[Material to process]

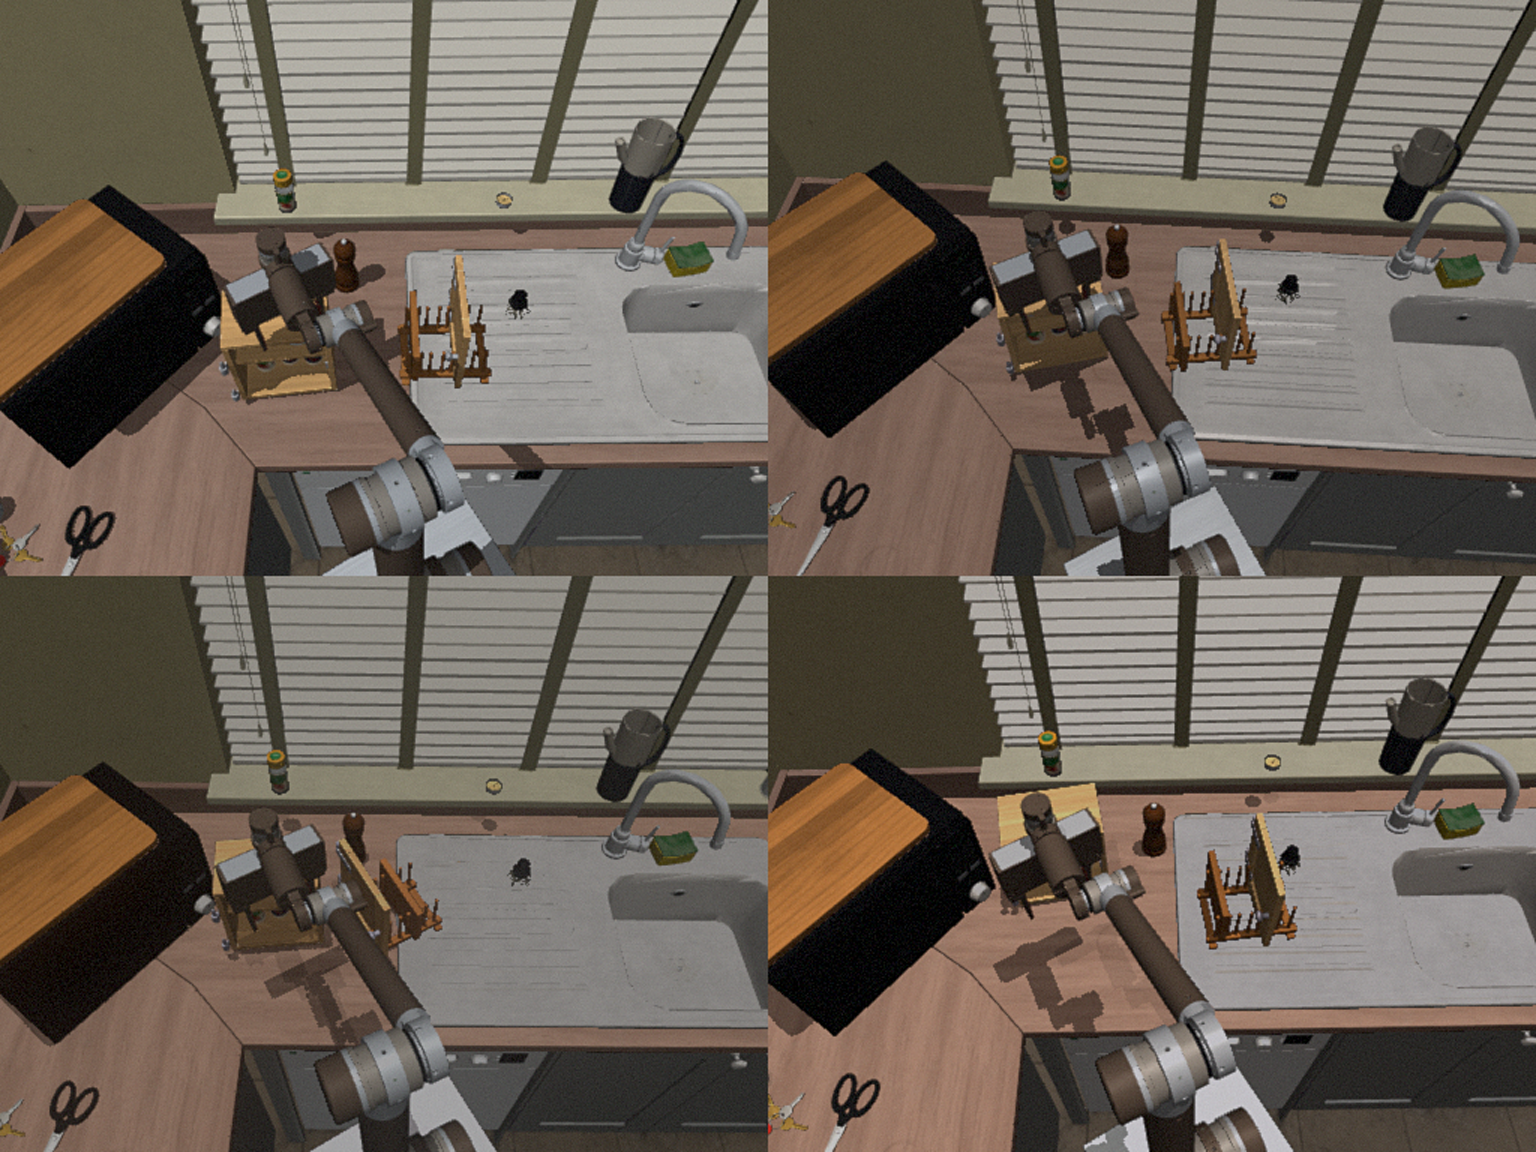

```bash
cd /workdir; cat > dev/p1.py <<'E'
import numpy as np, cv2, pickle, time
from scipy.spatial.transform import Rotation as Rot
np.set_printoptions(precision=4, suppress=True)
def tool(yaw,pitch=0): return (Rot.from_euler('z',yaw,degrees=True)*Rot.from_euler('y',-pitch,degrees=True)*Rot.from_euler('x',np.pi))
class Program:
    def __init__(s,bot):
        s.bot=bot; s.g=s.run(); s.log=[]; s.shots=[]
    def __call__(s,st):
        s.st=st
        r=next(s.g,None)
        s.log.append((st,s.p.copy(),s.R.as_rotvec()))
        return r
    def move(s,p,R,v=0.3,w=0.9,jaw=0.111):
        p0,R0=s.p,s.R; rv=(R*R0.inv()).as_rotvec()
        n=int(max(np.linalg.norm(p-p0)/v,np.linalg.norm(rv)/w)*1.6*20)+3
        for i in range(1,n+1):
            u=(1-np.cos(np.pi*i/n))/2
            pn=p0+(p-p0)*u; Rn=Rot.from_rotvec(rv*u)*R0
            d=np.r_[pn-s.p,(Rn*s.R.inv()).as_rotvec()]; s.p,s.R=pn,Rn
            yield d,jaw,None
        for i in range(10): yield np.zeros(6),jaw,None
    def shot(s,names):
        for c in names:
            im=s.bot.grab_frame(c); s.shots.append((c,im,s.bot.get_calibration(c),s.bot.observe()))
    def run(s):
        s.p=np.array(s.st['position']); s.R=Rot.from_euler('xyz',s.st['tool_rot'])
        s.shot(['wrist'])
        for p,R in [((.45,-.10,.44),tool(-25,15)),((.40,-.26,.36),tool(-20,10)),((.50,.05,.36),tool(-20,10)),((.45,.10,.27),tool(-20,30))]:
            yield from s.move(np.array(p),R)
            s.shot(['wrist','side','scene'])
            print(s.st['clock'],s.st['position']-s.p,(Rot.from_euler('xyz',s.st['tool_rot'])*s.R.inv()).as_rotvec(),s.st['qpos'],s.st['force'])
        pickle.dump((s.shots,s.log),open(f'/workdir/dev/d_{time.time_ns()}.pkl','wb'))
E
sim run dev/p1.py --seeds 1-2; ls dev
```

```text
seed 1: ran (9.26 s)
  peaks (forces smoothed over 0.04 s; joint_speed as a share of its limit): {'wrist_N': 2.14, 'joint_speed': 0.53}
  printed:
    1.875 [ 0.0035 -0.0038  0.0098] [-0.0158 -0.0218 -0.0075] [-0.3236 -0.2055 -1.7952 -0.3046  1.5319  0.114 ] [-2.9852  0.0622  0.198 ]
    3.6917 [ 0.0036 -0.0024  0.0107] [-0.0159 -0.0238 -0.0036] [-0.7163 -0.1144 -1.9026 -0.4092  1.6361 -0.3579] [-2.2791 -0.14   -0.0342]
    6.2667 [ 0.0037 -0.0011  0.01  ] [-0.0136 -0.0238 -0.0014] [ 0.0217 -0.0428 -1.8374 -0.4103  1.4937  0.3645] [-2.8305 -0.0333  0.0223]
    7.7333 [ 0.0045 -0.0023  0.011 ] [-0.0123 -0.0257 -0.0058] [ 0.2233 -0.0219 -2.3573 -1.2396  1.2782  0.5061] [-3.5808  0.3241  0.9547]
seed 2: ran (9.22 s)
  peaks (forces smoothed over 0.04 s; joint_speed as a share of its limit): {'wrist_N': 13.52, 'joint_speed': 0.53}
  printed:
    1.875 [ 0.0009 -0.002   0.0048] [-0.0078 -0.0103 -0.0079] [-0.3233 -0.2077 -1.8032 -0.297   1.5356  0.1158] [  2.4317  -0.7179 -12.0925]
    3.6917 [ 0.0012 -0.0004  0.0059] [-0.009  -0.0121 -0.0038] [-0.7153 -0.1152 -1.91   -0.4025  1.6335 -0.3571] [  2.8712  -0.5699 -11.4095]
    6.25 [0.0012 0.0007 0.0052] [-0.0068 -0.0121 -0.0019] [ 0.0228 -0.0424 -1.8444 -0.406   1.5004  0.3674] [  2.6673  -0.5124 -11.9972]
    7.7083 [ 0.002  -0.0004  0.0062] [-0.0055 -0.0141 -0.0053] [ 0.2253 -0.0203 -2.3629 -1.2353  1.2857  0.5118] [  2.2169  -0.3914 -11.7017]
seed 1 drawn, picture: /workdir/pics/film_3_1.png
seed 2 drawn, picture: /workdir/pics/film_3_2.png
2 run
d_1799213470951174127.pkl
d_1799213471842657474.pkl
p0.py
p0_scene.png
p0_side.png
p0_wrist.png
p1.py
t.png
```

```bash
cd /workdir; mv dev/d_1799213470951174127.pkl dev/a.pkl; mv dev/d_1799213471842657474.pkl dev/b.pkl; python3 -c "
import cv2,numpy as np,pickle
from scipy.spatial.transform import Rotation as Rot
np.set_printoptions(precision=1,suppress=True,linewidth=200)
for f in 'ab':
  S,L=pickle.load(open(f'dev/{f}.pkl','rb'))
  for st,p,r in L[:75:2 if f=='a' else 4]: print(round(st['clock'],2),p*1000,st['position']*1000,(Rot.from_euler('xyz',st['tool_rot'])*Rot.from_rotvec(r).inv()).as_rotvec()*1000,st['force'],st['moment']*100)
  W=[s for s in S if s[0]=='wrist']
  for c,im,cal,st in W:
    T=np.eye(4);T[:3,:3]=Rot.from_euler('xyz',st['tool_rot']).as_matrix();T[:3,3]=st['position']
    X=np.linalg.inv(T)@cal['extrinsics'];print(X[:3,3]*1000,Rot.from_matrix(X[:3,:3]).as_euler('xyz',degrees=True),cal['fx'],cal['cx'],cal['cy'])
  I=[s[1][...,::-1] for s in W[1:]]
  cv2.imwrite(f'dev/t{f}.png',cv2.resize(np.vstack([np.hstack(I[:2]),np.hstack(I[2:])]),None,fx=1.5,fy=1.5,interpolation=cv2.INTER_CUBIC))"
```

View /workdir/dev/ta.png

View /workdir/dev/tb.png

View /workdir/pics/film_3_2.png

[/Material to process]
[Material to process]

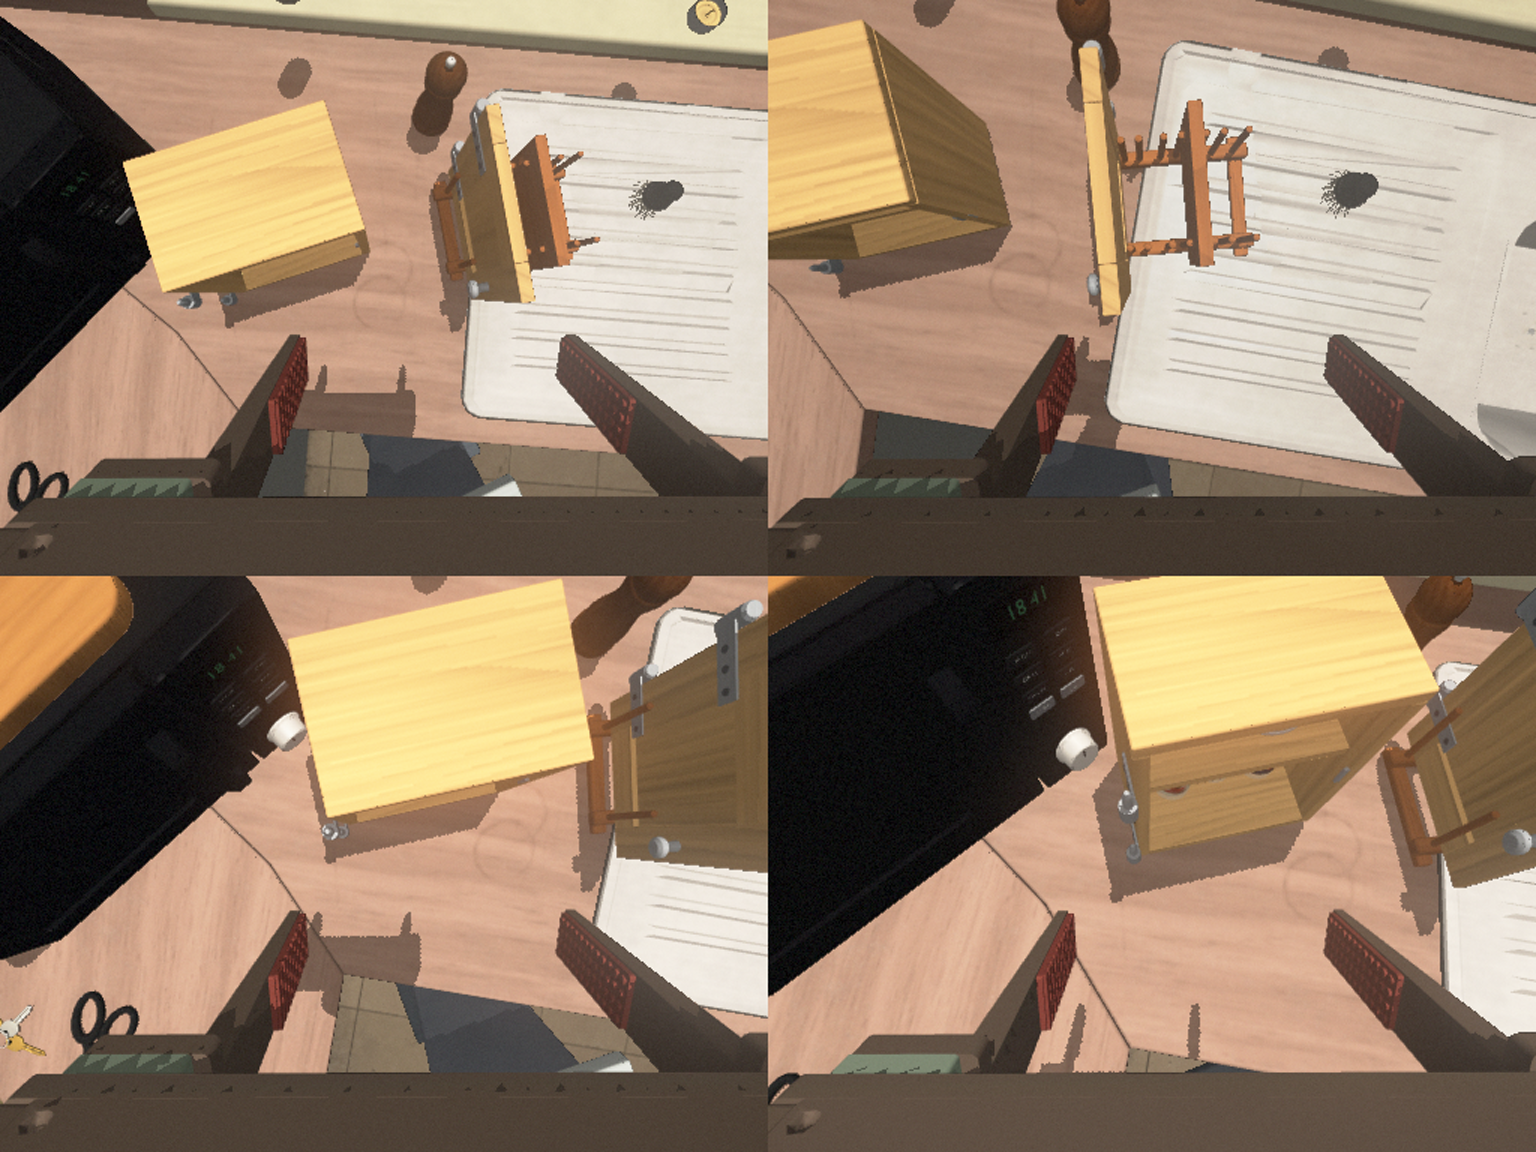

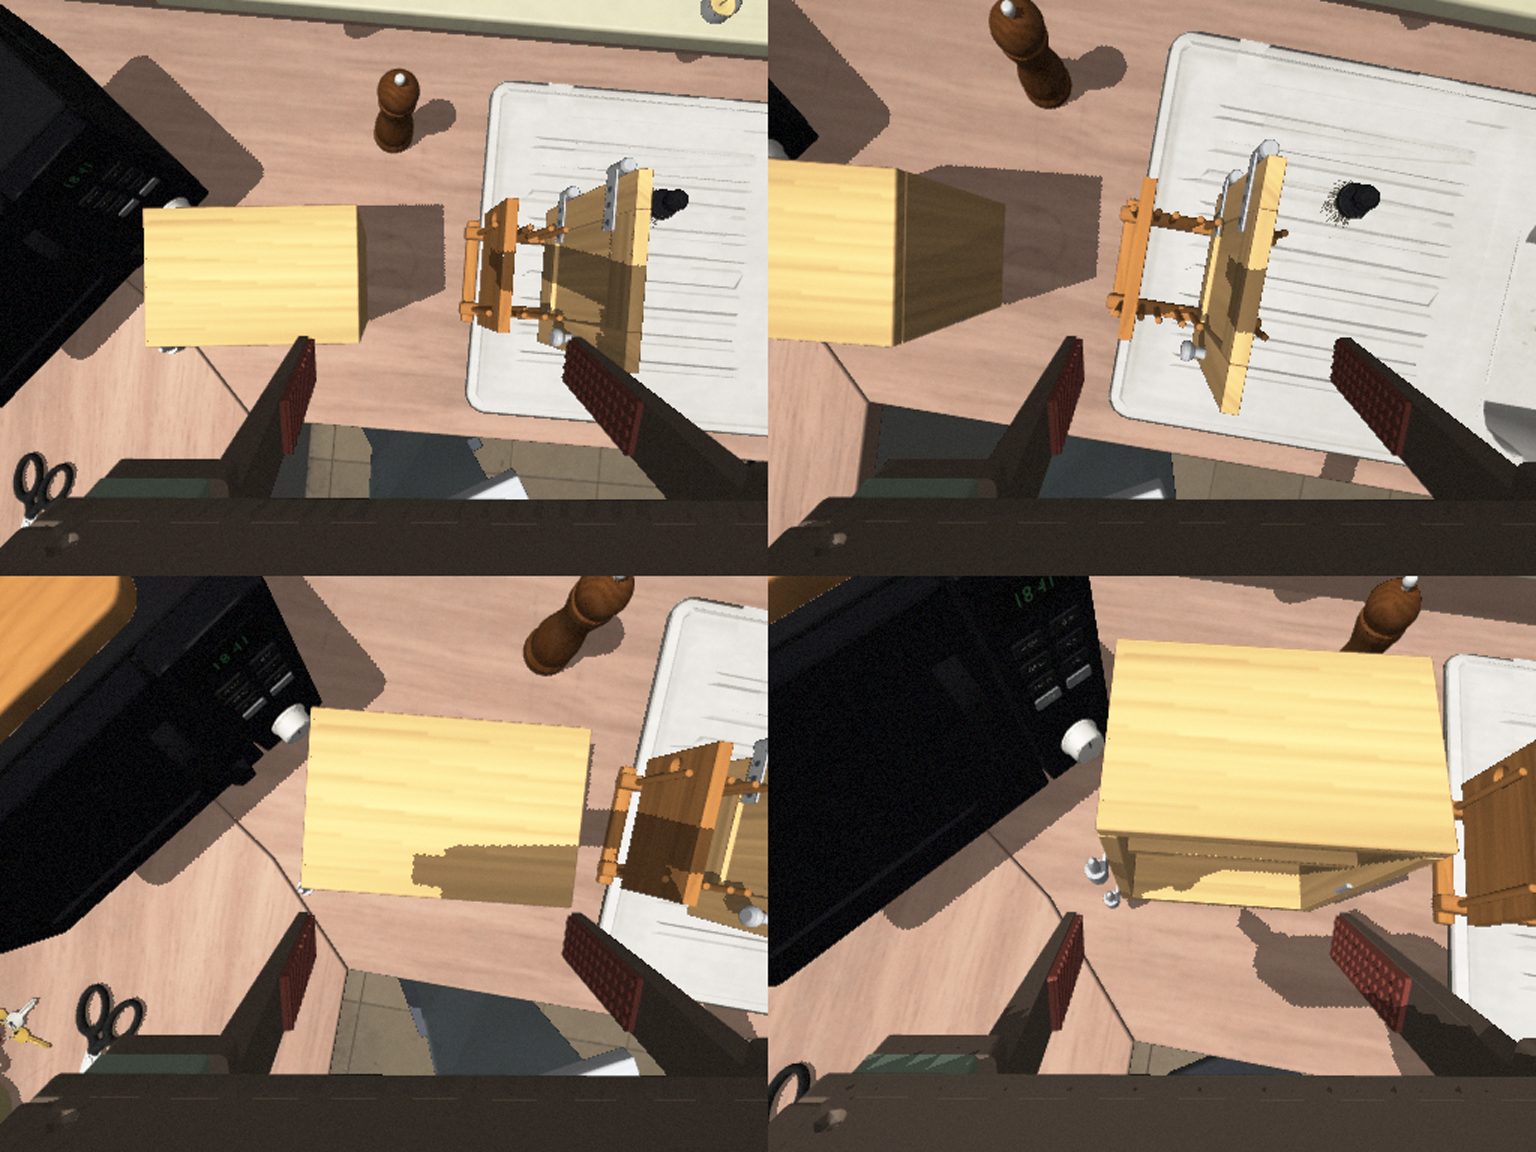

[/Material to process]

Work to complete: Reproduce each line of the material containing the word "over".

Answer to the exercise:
  peaks (forces smoothed over 0.04 s; joint_speed as a share of its limit): {'wrist_N': 2.14, 'joint_speed': 0.53}
  peaks (forces smoothed over 0.04 s; joint_speed as a share of its limit): {'wrist_N': 13.52, 'joint_speed': 0.53}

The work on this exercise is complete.